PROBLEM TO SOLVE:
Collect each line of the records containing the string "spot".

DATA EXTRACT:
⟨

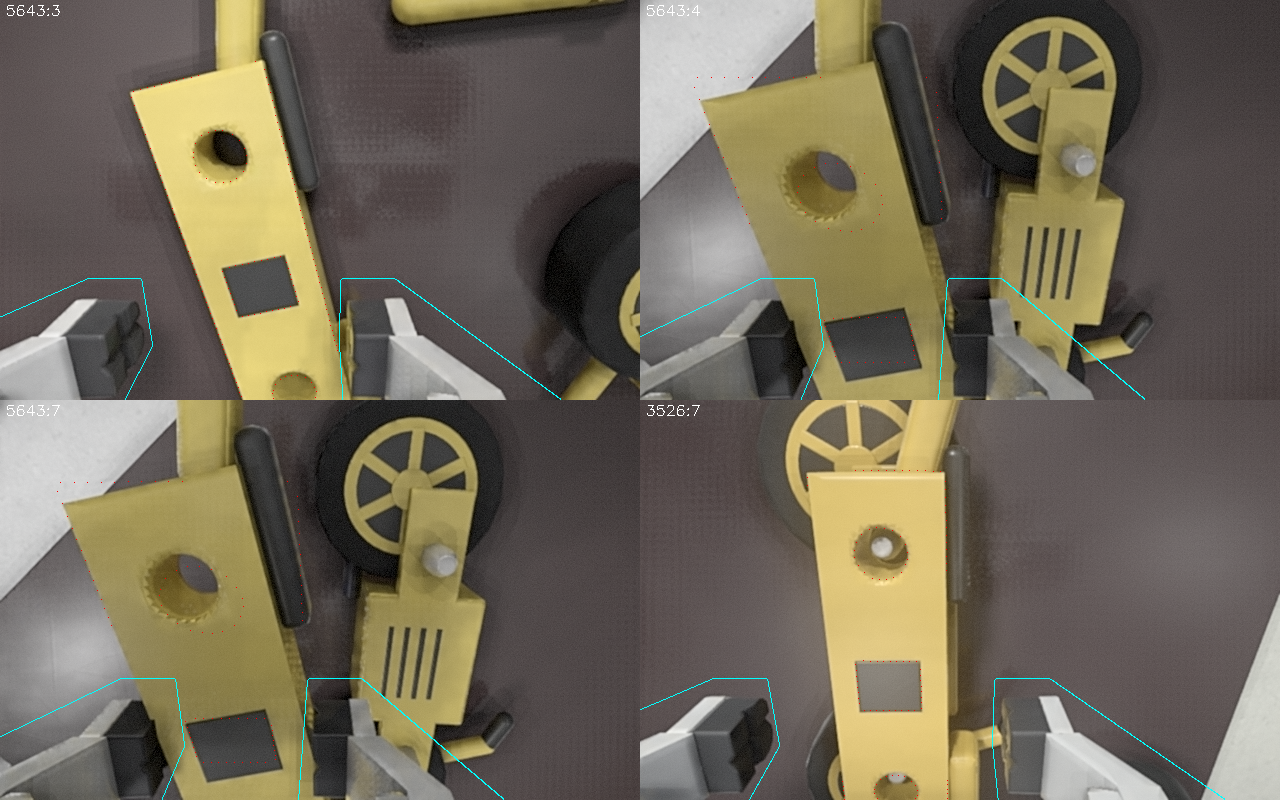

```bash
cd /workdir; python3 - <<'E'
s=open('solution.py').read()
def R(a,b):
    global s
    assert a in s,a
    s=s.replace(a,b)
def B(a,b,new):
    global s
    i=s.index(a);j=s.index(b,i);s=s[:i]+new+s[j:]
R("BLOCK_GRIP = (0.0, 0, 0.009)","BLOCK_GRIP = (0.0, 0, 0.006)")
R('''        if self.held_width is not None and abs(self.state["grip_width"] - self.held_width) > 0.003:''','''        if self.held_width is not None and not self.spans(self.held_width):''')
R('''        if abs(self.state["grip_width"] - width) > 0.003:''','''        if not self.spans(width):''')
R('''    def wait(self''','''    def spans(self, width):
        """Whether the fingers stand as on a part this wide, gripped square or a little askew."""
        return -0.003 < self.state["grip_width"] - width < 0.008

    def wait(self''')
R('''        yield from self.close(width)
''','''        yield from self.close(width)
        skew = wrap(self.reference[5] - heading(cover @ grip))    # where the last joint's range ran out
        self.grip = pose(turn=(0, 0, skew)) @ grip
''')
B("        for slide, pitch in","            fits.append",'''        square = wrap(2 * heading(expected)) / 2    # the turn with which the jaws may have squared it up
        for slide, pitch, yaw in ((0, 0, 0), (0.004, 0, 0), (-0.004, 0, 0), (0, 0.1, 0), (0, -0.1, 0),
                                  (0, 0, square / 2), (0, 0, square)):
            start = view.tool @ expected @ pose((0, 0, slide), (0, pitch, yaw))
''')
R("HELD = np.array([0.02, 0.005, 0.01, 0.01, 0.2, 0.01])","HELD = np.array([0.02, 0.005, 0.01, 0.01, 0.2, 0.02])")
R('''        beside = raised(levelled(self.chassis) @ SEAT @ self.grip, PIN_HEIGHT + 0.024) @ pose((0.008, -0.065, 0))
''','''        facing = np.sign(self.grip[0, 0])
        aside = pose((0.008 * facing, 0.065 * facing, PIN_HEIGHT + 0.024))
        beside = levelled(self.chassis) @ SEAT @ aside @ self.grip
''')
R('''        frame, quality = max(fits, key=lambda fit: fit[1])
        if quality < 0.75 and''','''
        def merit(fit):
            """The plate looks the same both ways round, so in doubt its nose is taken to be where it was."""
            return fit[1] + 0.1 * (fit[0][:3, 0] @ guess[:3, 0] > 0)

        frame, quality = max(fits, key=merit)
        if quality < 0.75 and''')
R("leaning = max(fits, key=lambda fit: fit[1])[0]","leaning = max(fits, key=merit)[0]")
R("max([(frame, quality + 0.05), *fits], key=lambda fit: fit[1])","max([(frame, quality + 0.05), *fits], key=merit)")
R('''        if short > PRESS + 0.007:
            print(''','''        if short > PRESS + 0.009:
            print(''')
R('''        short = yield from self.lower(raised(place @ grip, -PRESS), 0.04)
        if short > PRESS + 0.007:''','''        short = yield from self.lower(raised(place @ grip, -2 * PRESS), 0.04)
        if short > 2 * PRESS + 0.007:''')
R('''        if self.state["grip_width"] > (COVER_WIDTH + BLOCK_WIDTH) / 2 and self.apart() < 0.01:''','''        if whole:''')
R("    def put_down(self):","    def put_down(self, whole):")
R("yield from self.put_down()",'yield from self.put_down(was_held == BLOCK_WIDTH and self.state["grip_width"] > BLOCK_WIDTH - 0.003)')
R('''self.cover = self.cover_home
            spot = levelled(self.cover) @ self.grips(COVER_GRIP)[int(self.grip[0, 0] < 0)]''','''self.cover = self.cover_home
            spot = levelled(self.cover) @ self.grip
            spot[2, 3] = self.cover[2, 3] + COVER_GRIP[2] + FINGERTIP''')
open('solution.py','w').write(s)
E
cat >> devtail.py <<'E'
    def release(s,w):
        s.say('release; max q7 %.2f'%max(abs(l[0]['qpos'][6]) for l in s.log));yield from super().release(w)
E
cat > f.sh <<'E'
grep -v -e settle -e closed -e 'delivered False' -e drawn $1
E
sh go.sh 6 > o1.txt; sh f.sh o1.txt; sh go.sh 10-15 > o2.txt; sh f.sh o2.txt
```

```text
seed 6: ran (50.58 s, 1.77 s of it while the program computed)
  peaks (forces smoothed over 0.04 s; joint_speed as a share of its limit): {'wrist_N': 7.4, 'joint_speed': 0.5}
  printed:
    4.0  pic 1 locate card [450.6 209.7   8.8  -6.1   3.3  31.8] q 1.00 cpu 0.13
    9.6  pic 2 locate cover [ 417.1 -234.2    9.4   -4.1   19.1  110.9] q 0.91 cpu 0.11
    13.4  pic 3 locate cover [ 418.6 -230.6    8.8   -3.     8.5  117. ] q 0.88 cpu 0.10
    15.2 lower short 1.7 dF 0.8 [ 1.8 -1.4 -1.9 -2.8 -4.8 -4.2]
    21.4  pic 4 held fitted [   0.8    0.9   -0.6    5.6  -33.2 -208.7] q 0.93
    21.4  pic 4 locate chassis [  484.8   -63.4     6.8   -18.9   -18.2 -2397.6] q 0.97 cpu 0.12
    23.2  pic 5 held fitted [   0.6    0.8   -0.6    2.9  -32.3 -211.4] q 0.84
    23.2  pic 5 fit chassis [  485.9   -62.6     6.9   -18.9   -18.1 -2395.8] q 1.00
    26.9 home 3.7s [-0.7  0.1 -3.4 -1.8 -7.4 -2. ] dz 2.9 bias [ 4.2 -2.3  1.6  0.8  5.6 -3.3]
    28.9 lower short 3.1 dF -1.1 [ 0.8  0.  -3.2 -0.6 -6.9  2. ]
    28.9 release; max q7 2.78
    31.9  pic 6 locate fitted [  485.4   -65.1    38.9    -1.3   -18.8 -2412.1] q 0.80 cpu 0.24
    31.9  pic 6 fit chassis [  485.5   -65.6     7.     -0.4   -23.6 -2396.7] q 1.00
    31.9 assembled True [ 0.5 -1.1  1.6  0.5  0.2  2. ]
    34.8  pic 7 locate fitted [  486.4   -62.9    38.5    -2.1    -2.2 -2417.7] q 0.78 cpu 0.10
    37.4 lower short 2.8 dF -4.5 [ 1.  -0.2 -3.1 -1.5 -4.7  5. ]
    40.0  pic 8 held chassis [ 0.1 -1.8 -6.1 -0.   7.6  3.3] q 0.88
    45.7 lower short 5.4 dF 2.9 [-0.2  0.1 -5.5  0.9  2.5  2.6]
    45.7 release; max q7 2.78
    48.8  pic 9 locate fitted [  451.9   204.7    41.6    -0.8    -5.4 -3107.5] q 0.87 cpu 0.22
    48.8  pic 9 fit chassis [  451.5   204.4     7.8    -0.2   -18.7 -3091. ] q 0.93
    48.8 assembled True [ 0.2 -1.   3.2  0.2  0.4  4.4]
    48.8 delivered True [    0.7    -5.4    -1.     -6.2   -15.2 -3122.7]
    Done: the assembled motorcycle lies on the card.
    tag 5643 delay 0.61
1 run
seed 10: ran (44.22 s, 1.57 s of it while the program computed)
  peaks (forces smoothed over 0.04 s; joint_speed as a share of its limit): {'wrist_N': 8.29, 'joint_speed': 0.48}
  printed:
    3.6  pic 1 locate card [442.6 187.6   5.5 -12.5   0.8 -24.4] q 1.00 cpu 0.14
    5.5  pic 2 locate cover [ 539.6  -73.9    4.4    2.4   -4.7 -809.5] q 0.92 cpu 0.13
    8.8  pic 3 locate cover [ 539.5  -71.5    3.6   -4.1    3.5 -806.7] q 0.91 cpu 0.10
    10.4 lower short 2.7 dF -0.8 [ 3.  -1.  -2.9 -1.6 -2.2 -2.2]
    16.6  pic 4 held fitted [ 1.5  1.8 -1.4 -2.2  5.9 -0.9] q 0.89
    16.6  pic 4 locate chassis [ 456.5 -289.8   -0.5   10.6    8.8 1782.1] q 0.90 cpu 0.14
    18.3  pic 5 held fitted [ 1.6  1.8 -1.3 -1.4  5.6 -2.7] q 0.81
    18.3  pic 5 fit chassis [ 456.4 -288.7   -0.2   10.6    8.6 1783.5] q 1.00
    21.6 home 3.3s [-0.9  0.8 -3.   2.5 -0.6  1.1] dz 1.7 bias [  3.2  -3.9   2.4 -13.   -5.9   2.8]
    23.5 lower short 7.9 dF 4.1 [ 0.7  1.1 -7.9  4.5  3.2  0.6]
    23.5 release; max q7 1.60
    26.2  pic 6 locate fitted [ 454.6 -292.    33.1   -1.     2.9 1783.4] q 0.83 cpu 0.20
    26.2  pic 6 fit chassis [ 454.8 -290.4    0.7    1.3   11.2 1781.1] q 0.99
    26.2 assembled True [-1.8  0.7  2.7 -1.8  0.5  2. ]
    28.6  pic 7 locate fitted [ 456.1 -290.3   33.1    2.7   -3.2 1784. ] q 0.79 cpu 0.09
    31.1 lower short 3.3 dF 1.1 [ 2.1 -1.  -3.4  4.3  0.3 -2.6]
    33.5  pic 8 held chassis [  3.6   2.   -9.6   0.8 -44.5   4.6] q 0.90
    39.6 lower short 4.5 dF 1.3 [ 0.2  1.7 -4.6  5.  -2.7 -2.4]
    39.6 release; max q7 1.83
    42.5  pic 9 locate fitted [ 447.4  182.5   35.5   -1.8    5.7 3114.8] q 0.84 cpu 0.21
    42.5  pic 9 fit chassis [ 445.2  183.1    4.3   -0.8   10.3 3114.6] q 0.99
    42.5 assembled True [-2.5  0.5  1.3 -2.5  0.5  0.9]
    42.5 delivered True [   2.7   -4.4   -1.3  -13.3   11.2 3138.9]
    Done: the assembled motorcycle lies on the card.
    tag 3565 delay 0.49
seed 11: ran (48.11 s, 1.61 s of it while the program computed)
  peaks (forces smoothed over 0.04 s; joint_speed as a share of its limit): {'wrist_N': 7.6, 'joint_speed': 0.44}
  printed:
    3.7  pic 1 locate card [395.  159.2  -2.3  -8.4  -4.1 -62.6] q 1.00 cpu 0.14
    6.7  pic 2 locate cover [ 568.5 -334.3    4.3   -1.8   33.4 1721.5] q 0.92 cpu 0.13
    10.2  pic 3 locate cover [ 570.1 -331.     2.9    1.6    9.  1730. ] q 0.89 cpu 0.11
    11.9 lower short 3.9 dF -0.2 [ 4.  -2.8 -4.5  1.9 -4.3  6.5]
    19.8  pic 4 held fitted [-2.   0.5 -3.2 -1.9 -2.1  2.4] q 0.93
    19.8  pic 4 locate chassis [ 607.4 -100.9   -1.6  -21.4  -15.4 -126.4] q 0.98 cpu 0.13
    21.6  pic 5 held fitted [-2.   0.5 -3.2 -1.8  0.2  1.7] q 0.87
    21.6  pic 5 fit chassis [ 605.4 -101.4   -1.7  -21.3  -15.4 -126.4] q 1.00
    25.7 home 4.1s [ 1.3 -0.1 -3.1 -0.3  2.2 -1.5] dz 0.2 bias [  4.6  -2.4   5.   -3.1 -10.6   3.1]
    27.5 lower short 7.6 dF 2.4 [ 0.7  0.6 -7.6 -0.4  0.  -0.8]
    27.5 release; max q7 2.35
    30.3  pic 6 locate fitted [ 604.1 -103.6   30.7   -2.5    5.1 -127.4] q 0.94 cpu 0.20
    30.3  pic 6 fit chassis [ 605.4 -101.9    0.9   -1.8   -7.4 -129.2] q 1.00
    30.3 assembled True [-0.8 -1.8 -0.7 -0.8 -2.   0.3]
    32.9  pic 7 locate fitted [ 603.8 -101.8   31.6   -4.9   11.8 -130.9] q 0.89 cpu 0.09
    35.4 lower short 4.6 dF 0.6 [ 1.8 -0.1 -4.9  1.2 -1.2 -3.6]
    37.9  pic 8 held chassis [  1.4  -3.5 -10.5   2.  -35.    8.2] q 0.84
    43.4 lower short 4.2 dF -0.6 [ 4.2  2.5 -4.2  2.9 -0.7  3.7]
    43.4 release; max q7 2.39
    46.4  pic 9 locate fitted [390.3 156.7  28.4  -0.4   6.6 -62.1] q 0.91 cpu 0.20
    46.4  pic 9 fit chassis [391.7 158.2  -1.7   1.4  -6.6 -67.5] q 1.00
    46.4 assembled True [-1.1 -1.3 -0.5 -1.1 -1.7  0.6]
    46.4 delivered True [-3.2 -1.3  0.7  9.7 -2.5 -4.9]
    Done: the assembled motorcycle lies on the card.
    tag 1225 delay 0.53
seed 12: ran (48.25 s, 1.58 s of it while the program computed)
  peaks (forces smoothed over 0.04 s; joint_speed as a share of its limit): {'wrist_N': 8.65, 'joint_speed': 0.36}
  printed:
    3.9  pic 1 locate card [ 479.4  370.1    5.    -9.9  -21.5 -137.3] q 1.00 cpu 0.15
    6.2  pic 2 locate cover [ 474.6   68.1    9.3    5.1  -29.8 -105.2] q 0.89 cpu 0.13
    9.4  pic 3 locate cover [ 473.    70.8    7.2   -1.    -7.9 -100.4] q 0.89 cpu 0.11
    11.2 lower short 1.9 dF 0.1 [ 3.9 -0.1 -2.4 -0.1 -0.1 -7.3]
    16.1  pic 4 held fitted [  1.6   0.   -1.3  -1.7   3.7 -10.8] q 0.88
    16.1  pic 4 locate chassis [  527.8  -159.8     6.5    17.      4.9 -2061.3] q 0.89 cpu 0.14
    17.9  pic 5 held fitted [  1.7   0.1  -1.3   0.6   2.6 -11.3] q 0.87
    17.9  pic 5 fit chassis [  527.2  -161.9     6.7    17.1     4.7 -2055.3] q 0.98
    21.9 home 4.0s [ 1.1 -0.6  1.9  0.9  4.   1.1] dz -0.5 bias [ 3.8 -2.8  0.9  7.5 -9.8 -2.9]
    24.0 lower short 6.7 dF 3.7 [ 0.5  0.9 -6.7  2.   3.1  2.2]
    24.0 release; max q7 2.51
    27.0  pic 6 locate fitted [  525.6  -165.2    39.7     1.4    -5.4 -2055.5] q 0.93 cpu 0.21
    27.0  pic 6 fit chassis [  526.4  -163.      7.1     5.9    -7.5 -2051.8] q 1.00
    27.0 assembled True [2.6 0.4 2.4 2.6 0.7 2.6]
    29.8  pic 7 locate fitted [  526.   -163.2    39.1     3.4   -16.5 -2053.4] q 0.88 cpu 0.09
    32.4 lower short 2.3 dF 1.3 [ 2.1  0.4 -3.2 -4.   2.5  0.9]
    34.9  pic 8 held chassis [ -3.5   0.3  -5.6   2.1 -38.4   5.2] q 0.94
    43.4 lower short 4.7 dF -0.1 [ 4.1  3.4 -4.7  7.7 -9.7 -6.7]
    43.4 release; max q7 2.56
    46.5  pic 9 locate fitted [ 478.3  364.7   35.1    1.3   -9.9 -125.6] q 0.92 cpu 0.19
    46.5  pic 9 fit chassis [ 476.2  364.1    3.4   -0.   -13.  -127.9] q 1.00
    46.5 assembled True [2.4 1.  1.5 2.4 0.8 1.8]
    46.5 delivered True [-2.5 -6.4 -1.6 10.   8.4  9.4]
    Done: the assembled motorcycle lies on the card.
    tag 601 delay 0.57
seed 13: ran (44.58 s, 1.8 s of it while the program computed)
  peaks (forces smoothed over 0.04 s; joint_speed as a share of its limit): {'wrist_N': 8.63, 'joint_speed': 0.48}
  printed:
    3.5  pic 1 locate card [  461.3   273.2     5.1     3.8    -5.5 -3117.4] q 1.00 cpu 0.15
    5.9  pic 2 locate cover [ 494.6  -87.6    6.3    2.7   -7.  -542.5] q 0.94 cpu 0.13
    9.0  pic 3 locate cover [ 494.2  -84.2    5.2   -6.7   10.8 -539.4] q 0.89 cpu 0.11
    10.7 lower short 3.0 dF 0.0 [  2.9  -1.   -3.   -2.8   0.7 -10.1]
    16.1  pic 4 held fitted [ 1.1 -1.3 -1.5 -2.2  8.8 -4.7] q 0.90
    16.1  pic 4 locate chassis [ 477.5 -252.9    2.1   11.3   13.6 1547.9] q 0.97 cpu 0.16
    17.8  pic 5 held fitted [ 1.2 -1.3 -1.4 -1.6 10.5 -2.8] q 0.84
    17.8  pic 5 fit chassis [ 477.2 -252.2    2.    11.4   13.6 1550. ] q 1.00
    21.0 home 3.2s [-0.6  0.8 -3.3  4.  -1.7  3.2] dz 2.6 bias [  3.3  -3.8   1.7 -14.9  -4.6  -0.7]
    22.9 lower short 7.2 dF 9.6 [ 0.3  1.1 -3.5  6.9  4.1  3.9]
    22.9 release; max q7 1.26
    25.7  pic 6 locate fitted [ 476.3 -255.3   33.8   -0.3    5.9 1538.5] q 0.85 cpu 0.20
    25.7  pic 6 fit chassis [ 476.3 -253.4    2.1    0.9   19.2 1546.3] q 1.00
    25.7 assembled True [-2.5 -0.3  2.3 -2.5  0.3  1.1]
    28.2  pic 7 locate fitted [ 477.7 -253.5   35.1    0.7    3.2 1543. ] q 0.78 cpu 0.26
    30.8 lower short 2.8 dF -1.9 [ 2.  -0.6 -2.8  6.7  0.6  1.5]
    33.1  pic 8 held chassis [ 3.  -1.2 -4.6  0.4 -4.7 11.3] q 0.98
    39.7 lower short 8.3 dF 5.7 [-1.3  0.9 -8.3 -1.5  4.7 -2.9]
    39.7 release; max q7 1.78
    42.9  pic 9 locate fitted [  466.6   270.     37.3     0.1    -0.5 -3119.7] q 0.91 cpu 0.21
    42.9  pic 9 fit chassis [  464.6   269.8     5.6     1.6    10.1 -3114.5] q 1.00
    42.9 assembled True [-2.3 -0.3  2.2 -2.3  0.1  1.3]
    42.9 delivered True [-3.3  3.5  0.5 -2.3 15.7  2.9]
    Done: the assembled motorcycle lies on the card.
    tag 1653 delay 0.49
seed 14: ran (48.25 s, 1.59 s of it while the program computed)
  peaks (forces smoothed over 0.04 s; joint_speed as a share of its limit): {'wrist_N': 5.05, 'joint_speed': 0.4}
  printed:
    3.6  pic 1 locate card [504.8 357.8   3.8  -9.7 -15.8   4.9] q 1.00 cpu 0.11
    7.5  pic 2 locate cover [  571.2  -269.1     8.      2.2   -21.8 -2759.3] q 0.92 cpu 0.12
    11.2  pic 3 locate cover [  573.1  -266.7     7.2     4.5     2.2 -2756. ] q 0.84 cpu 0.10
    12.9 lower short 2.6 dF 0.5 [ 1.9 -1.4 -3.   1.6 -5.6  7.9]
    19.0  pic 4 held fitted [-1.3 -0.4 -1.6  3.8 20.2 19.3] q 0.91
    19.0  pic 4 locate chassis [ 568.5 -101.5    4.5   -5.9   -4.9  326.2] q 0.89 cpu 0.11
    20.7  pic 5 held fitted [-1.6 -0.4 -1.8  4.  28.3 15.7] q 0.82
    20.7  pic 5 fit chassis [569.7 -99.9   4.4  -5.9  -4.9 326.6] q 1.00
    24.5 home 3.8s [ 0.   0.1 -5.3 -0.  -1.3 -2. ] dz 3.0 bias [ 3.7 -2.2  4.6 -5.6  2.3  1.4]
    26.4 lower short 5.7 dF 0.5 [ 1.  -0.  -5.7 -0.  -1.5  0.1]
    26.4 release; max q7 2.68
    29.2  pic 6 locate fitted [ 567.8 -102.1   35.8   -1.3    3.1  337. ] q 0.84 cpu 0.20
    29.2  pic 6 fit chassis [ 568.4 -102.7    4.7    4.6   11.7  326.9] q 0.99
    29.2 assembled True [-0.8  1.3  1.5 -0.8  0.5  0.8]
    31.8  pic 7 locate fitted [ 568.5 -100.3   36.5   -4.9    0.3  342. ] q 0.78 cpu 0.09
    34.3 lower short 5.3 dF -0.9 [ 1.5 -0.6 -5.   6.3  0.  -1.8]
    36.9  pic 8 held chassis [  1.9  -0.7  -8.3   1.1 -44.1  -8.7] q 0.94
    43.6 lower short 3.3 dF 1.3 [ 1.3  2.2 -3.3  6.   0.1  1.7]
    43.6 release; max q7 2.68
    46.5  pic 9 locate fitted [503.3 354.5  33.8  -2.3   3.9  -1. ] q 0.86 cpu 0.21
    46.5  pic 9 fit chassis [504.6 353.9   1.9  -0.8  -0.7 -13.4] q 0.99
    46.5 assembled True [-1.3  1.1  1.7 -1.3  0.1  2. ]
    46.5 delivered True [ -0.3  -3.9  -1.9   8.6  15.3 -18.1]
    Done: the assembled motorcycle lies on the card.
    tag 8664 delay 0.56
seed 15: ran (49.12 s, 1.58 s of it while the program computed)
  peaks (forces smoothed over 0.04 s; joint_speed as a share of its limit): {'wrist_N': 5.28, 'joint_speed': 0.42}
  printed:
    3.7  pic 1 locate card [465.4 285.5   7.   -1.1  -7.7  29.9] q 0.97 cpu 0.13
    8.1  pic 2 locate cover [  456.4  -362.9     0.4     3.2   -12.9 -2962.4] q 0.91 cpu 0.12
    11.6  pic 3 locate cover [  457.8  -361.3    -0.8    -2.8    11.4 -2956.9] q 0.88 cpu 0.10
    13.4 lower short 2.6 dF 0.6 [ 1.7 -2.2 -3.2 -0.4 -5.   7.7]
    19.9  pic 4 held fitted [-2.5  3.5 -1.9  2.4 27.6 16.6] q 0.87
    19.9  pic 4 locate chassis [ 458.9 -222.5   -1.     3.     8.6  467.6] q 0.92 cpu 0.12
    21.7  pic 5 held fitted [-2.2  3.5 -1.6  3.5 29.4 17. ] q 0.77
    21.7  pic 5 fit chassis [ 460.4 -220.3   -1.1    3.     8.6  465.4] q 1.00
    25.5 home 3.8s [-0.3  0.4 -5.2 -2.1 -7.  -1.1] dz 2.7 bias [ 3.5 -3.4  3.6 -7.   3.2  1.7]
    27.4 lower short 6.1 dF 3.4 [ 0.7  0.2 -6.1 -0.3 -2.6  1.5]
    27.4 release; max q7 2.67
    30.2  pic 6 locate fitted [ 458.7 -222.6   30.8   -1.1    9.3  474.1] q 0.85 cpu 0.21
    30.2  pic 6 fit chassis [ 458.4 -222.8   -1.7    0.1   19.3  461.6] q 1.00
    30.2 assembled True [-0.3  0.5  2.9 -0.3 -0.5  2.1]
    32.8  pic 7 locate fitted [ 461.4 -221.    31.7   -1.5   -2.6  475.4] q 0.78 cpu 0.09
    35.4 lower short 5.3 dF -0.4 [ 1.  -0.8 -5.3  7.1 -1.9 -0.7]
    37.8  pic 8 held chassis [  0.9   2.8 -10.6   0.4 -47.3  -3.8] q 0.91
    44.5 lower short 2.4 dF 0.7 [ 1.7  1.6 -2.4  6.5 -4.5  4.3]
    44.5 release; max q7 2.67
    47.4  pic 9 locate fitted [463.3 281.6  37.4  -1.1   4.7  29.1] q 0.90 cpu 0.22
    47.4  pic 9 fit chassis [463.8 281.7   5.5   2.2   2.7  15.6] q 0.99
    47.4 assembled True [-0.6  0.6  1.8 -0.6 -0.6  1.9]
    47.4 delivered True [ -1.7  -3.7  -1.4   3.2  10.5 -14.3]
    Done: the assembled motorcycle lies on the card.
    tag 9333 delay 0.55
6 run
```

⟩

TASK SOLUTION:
            spot = levelled(self.cover) @ self.grips(COVER_GRIP)[int(self.grip[0, 0] < 0)]''','''self.cover = self.cover_home
            spot = levelled(self.cover) @ self.grip
            spot[2, 3] = self.cover[2, 3] + COVER_GRIP[2] + FINGERTIP''')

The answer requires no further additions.